IMO, shutting down the internet (for, let’s say, 95% of the population) is not a technical challenge, but a political/legal one – which fast becomes irrelevant when the country is ruled by a dictatorship which would presumably be capable of enforcing its will with efficient deadly force (it did take over the US, after all).
Talking about shutting down DNS servers is missing the point; there are a variety of methods of stopping internet access to the masses, and most of them depend on the unfortunate fact that today’s Internet is not the highly-redundant web of peer-to-peer interconnections that the military envisioned. (See Stathtol’s post)
The Internet, as it is known to most Americans today, is primarily run by large advertising, telecom, and electronics companies: Google, Verizon, AT&T, Comcast, the various backbone providers, Apple, Microsoft, etc. Any one of these giant, centralized corporations is easy pickings for a dictatorship; a few beheadings later, you can bet that the rest will fall in line. Whether you do it by switching off servers or power plants, cutting trunk lines, destroying satellites, software updates that cripple equipment, etc. is of little consequence, because sooner or later, without popular armed resistance, you will disable enough equipment simply because there’s nobody powerful enough to stop you.

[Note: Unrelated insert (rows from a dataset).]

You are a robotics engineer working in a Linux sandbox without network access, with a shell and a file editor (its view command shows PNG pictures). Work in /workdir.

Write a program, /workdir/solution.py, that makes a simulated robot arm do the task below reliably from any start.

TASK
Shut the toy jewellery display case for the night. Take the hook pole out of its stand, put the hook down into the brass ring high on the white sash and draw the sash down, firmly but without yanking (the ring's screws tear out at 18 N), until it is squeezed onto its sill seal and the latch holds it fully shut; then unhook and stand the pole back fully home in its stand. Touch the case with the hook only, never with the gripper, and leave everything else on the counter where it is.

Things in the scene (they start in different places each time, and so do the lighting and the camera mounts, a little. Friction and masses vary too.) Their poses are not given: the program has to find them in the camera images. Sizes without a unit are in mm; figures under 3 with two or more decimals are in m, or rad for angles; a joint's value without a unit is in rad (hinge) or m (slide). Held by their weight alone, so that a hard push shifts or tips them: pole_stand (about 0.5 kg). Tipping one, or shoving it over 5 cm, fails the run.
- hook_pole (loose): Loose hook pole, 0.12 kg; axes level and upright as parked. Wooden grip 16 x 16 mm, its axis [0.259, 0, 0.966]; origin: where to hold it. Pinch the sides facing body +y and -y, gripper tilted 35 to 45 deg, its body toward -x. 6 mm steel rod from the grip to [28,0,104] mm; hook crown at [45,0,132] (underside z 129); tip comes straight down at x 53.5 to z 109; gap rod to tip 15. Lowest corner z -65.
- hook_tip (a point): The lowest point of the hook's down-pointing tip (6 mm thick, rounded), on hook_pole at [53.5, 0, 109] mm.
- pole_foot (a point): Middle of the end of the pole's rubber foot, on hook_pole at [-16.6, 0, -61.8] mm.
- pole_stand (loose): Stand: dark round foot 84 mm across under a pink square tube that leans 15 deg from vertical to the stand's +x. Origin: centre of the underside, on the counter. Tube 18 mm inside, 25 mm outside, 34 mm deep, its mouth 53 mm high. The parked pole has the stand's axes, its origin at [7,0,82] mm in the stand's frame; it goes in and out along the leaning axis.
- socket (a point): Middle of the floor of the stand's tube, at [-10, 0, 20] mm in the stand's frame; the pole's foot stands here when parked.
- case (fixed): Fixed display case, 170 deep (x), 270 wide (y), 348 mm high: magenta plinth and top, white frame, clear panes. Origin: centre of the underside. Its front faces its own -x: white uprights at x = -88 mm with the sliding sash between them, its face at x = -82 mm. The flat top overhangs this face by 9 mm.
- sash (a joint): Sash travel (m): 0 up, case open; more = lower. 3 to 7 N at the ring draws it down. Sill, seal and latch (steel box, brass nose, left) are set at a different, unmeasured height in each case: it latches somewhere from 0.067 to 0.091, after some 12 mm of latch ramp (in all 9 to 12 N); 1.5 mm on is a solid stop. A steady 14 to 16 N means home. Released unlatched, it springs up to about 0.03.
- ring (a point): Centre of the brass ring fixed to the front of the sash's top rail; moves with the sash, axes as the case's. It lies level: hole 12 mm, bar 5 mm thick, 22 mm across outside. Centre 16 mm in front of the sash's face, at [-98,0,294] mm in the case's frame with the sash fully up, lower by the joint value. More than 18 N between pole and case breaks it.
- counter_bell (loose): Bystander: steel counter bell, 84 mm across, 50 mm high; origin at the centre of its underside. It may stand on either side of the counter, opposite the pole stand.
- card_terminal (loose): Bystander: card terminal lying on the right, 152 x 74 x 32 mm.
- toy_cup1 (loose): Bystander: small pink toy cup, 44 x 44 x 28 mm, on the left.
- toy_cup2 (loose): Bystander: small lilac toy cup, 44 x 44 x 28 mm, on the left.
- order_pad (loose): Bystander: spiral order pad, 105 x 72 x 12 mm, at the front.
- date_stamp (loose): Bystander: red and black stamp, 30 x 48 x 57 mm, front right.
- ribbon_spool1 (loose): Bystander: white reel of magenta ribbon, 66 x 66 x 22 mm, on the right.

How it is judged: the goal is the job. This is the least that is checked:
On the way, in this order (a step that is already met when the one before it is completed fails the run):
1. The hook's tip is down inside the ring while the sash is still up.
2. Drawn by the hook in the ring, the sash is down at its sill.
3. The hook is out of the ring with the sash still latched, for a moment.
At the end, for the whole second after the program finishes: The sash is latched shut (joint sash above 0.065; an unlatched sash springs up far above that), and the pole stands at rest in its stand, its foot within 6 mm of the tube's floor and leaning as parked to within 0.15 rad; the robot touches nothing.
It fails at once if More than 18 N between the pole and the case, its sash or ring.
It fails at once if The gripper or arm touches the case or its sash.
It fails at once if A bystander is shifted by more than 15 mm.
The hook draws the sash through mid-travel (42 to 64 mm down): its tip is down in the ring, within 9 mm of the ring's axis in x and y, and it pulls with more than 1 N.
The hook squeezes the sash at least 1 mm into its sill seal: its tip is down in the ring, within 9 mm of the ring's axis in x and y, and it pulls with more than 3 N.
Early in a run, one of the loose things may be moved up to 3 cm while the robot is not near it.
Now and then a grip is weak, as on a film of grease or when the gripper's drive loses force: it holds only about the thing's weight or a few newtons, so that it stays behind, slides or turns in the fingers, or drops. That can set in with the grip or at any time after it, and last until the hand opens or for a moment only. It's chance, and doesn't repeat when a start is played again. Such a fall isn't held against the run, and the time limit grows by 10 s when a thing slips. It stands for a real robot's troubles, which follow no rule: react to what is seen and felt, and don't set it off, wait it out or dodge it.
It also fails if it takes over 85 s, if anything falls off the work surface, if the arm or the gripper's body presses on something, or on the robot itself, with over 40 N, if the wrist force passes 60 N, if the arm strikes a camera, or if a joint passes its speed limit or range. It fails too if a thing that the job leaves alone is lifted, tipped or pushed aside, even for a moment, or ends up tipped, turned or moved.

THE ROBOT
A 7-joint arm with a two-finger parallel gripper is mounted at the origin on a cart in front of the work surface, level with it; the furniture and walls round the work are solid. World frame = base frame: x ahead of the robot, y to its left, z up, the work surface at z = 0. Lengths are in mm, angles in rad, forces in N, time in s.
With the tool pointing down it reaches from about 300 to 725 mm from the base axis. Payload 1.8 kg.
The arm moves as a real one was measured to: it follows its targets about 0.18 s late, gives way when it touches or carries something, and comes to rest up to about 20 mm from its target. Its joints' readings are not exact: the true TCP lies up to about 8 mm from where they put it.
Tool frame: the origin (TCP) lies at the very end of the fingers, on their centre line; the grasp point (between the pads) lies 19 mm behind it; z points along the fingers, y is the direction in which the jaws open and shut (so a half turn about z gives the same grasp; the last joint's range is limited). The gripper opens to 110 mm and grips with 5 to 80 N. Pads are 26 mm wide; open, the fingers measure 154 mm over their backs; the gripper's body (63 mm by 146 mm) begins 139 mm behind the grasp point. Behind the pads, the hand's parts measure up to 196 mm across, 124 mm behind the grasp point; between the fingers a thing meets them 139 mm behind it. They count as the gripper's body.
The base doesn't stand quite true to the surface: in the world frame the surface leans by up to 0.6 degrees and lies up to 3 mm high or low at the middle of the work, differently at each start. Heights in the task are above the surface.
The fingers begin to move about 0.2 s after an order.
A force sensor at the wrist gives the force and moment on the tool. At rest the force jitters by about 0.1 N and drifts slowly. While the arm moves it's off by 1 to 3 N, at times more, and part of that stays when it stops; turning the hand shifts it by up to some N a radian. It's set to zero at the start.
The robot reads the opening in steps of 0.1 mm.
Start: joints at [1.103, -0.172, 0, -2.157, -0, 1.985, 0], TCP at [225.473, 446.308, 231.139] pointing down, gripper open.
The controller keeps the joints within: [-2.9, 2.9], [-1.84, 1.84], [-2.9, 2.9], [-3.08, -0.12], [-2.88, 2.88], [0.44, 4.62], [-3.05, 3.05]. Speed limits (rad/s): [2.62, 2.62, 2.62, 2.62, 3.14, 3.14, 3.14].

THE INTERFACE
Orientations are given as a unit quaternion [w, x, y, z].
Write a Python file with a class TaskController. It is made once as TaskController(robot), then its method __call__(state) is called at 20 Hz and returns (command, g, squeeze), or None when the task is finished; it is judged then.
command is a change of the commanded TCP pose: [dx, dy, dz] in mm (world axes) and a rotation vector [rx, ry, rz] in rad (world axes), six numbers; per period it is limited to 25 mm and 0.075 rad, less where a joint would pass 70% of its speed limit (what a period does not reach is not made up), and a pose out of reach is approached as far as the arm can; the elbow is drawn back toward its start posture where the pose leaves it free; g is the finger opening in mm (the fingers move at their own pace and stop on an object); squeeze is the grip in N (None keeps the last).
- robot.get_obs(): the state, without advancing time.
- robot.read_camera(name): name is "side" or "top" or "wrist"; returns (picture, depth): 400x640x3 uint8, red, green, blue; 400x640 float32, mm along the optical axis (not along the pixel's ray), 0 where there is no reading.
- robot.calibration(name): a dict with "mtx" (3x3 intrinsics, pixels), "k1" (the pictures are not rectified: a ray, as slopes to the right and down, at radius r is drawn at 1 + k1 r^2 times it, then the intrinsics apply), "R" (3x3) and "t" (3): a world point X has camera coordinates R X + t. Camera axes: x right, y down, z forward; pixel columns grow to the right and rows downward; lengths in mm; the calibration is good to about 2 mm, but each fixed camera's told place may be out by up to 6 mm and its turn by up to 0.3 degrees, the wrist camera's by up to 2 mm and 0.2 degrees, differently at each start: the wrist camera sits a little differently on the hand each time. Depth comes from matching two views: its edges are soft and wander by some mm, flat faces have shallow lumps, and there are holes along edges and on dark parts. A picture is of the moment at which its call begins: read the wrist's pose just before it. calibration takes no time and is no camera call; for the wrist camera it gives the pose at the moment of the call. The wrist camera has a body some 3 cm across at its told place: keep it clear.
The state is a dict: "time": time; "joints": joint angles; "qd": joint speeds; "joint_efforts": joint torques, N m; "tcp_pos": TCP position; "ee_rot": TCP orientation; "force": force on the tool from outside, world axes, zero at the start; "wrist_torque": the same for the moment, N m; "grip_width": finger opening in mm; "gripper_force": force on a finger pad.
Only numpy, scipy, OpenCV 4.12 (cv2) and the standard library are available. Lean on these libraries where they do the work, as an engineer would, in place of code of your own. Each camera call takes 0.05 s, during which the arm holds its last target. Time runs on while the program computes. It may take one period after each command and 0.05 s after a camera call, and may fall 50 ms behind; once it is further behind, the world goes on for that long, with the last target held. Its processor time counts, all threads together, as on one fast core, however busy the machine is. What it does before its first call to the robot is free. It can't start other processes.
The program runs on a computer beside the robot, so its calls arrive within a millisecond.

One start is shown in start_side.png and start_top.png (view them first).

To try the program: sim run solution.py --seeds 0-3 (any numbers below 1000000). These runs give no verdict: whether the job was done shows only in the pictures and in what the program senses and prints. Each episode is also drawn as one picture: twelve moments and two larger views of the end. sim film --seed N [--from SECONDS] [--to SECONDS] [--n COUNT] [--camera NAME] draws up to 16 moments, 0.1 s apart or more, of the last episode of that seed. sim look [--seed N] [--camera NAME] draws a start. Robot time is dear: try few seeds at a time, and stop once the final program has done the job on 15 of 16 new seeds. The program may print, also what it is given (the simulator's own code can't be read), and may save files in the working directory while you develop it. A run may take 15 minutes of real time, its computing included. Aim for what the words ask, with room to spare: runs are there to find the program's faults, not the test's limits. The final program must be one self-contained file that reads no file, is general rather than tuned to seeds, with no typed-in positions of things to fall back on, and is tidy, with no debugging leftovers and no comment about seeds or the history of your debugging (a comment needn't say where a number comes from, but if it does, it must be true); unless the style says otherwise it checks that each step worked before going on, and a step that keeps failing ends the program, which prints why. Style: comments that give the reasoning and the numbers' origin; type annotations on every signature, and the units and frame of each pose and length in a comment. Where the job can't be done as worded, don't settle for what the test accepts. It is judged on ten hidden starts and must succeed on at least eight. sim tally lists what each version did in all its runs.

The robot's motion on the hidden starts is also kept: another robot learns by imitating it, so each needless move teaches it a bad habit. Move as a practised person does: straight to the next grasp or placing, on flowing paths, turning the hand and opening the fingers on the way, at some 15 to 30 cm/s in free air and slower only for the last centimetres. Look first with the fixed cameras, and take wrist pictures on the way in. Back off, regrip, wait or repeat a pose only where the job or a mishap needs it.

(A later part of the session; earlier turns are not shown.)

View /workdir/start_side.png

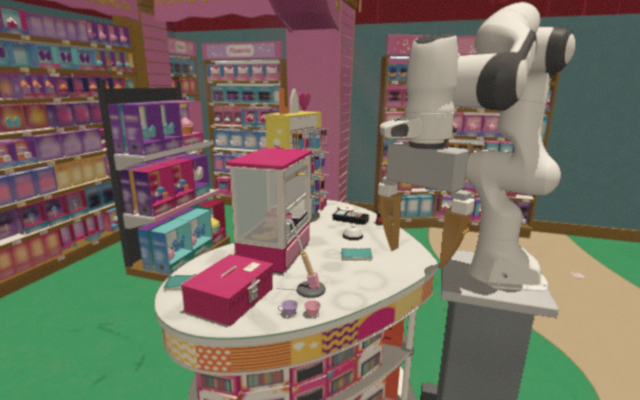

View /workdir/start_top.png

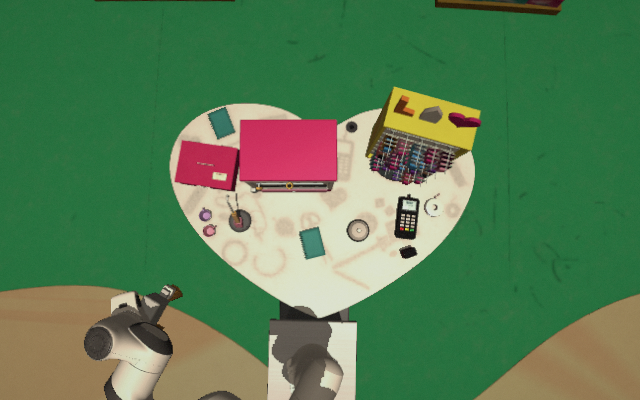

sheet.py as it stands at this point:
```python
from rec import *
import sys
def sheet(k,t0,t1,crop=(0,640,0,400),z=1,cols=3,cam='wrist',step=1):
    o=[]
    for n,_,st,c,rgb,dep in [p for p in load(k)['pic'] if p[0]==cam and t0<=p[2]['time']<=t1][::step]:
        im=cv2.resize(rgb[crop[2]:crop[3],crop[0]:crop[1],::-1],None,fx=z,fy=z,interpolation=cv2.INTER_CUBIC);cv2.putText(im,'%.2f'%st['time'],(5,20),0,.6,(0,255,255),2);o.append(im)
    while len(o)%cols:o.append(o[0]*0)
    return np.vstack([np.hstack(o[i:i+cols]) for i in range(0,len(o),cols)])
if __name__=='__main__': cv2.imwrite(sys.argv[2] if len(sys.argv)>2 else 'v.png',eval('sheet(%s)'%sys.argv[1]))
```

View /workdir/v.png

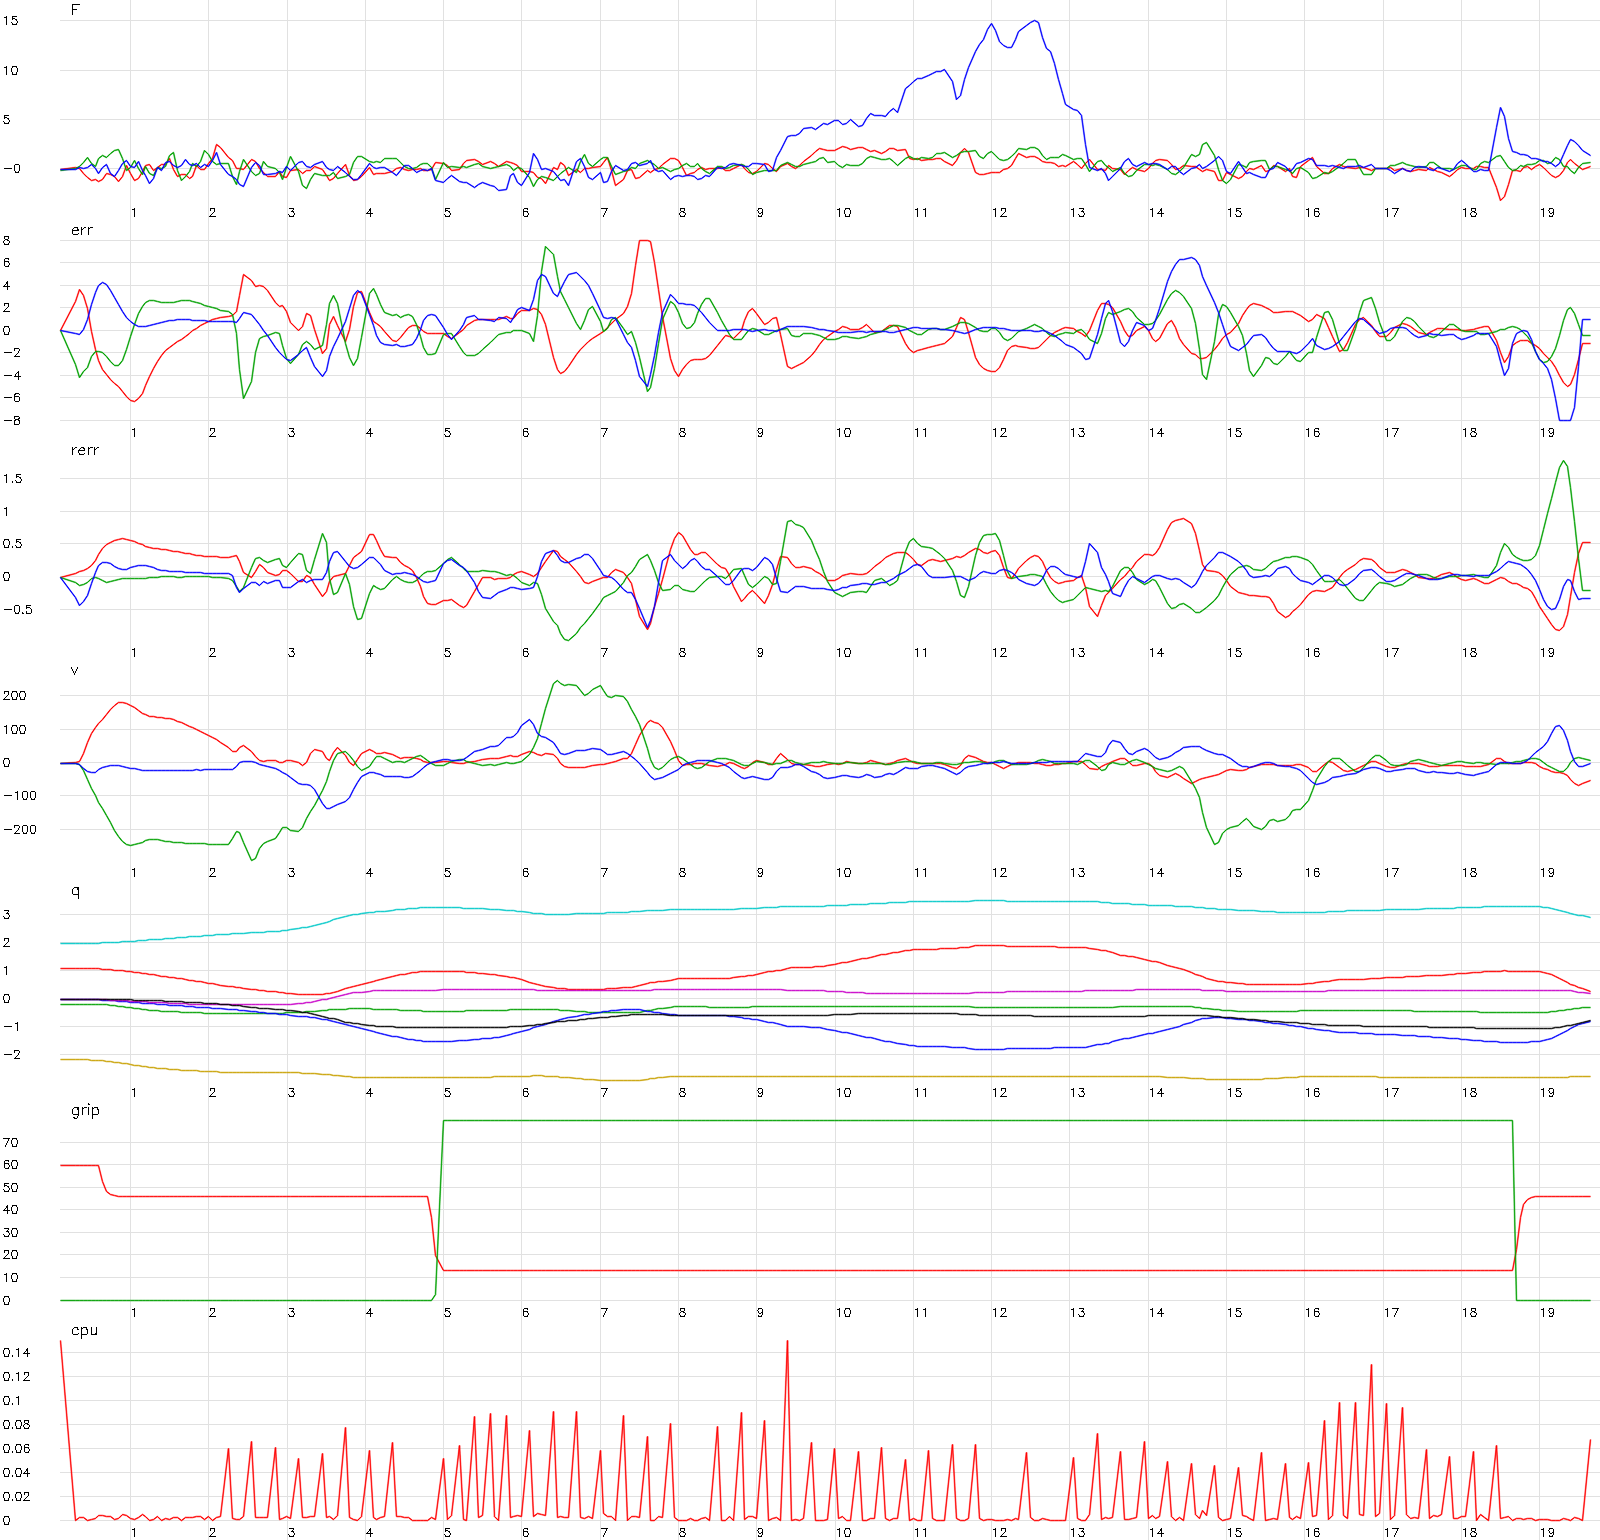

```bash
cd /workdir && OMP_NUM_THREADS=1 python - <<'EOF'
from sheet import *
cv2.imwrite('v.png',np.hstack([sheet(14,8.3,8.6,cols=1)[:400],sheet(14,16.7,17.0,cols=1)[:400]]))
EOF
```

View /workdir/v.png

The point is that no matter how resilient the equipment may or may not be, their flesh-and-blood operators are infinitely more vulnerable. Were the OP’s question “How resilient is the Internet against non-physical cyber attacks (only)”, the situation would be vastly different. Under the proposed dictatorship scenario, little of that matters: How many people would really risk execution/torture/labor camp/etc. for daring to implement technical workarounds even when they’re possible?
The Chinese firewall is a different beast altogether because they must leave parts of the Internet alive while filtering other parts, which is a much, much harder challenge than blocking it altogether.